Use of Radiographs to Measure Outcome in Rheumatoid Arthritis
MICHAEL
H. WEISMAN,
San Diego,
California
Currently, radiographic analysis of the hands and wrists provides the most practical, useful, and objective biologic endpoint for measurement of outcome in rheumatoid arthritis. Semiquantitative scoring methods for cartilage loss and osseous erosions developed by Sharp (Arthritis Rheum 1971; 14: 706-720) and Larsen (Stand J Flheum 1973; 2: 136-138) have established standards for sensitivity and interobserver reliability. Sharp (Arthritis Rheum 1985; 28: 1624) has shown that in order to reliably measure change in erosion score, a certain degree of worsening (i.e., progression) must take place.

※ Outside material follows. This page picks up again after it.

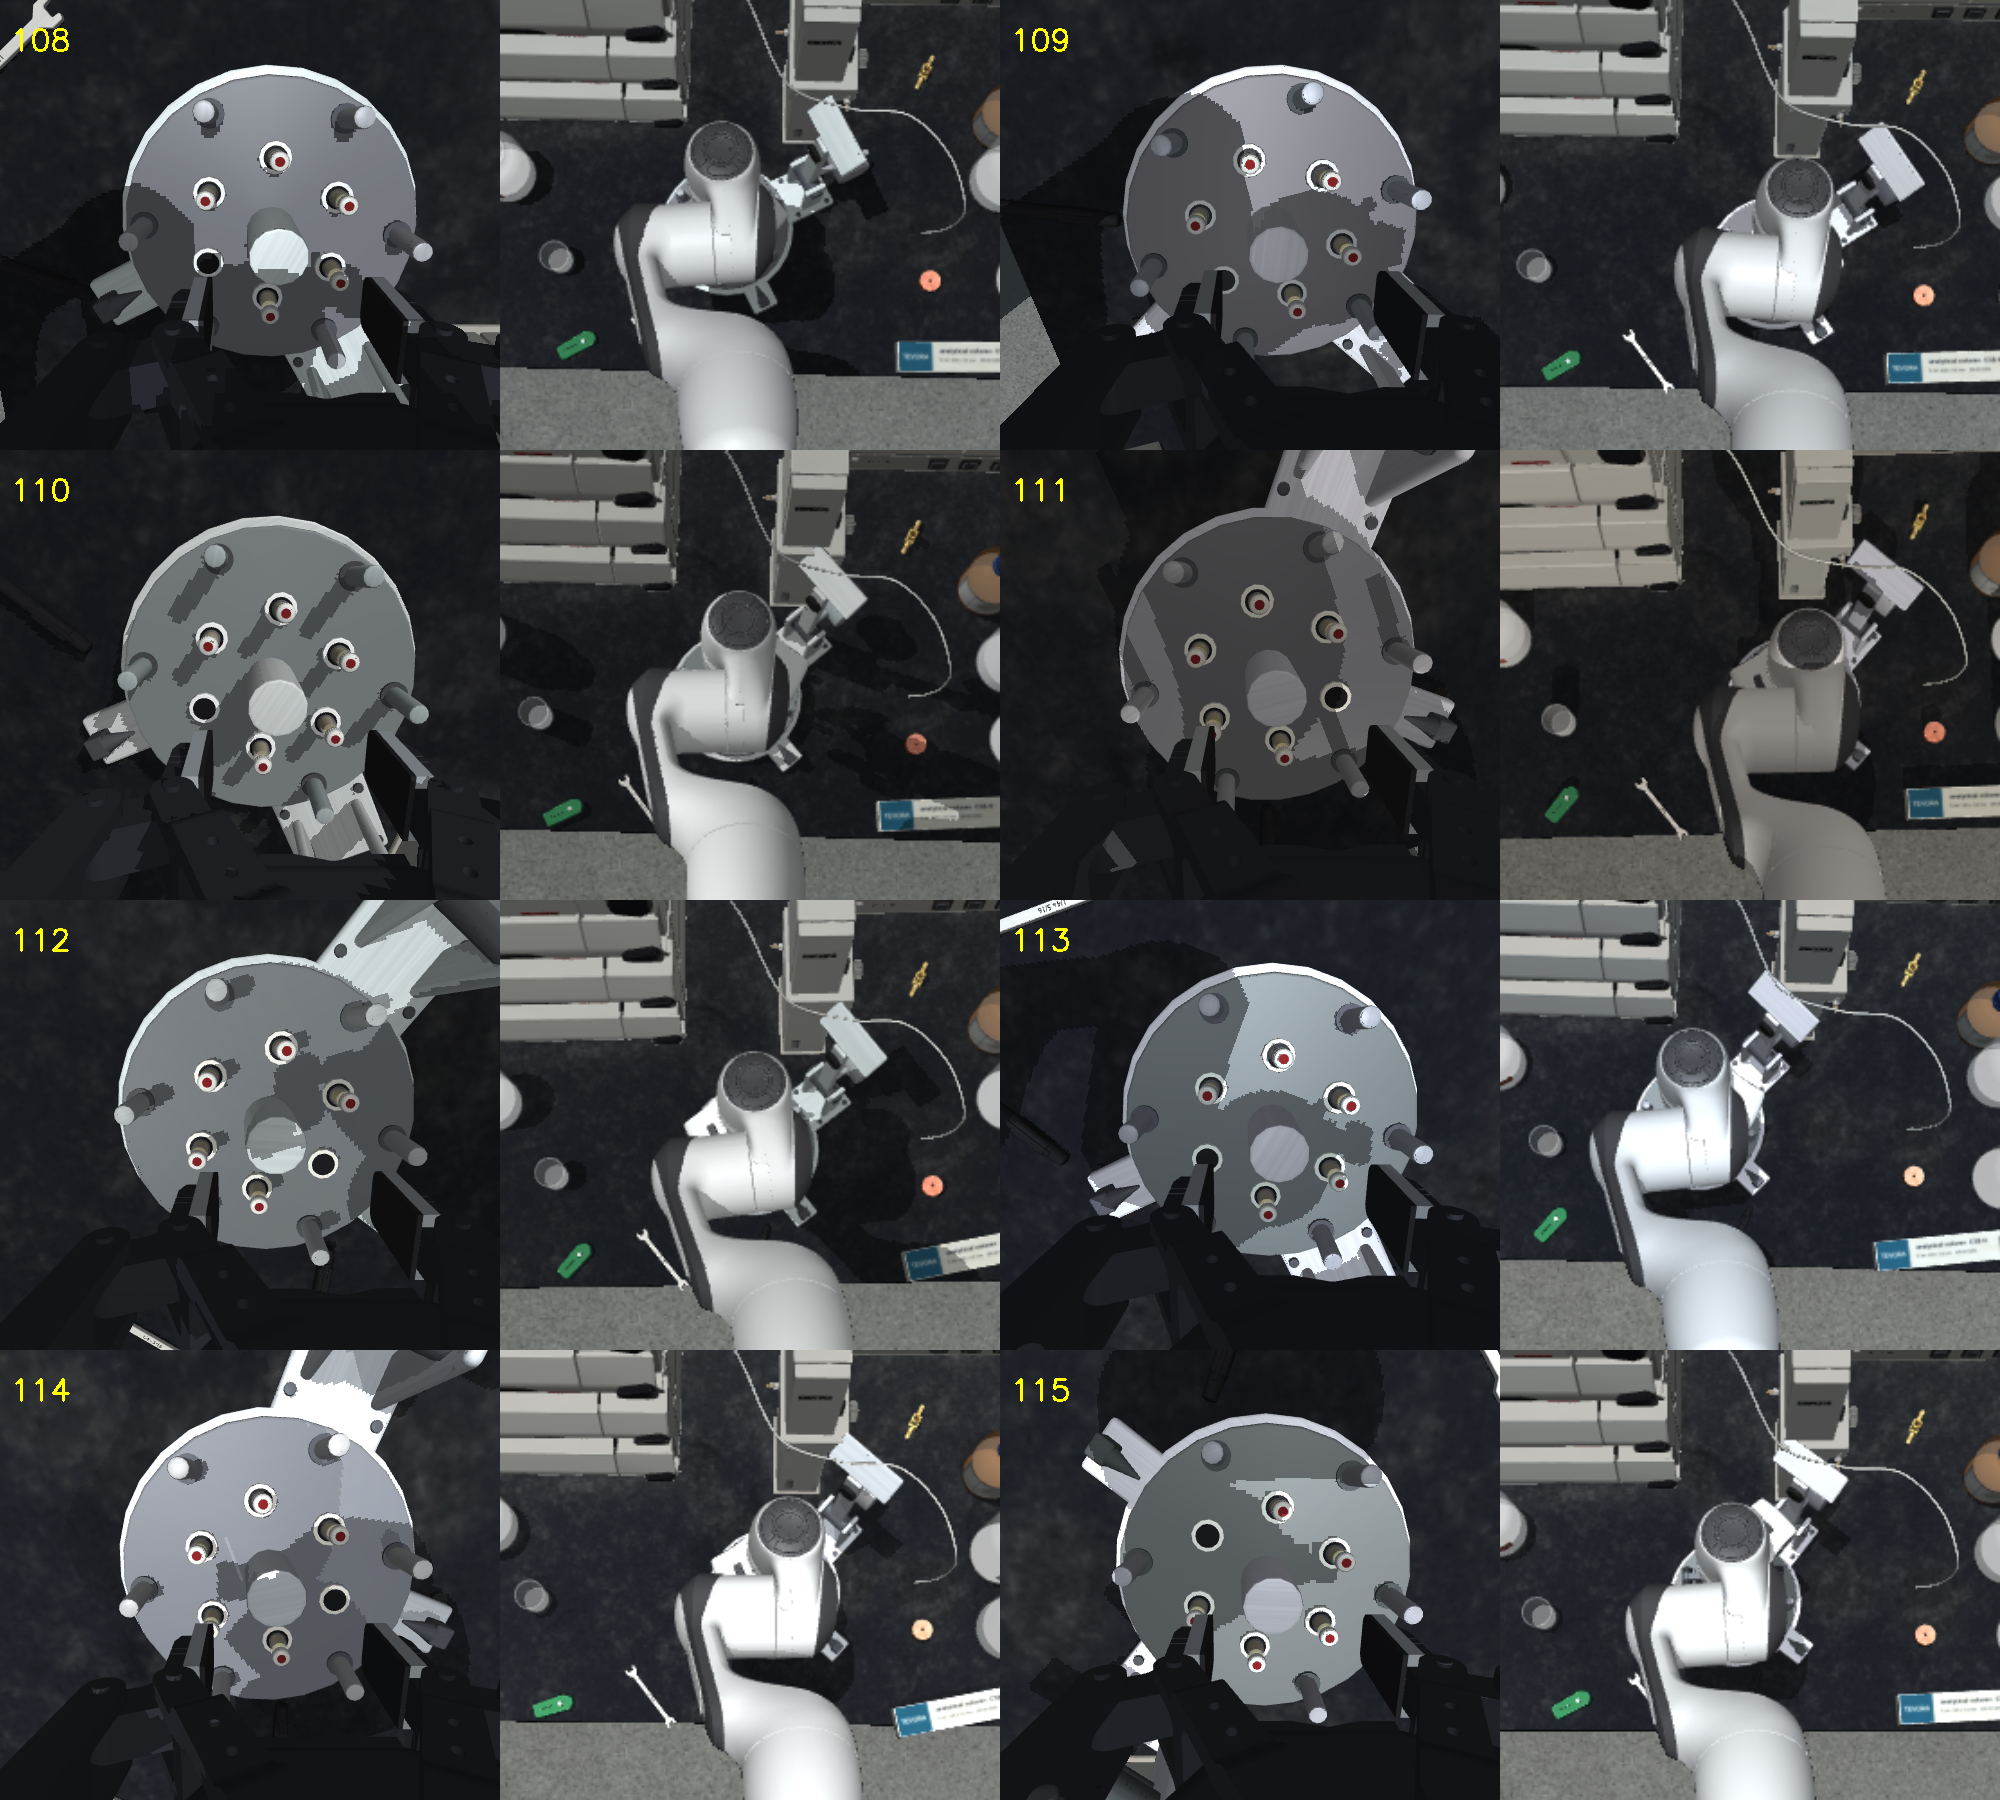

At least one year is necessary, preferably two. Others have shown that rheumatoid arthritis erosions take place and progress early (Years 1 to 3) in most patients, and once destruction is established it may not be possible to adequately assess further change radiographically. Therefore, in order to perform a clinical trial of “disease modifying” agents with radiographic analysis as endpoint, the selections of a proper study population and time interval are most critical. Although it may be difficult to perform, an ideal clinical study for a therapeutic intervention would use patients with rheumatoid arthritis of less than five years’ disease duration and perform radiographic analysis at a 24-month minimum interval. The selection of a proper control group may be a near impossibility under these circumstances.
M.D.
From the Division of Rheumatology, Department of Medicine, University of California San Diego School of Medicine, San Diego, California. Requests for reprints should be addressed to Dr. Michael H. Weisman, UCSD Medical Center H-81 1 -G, 225 Dickinson Street, San Diego, California 92103.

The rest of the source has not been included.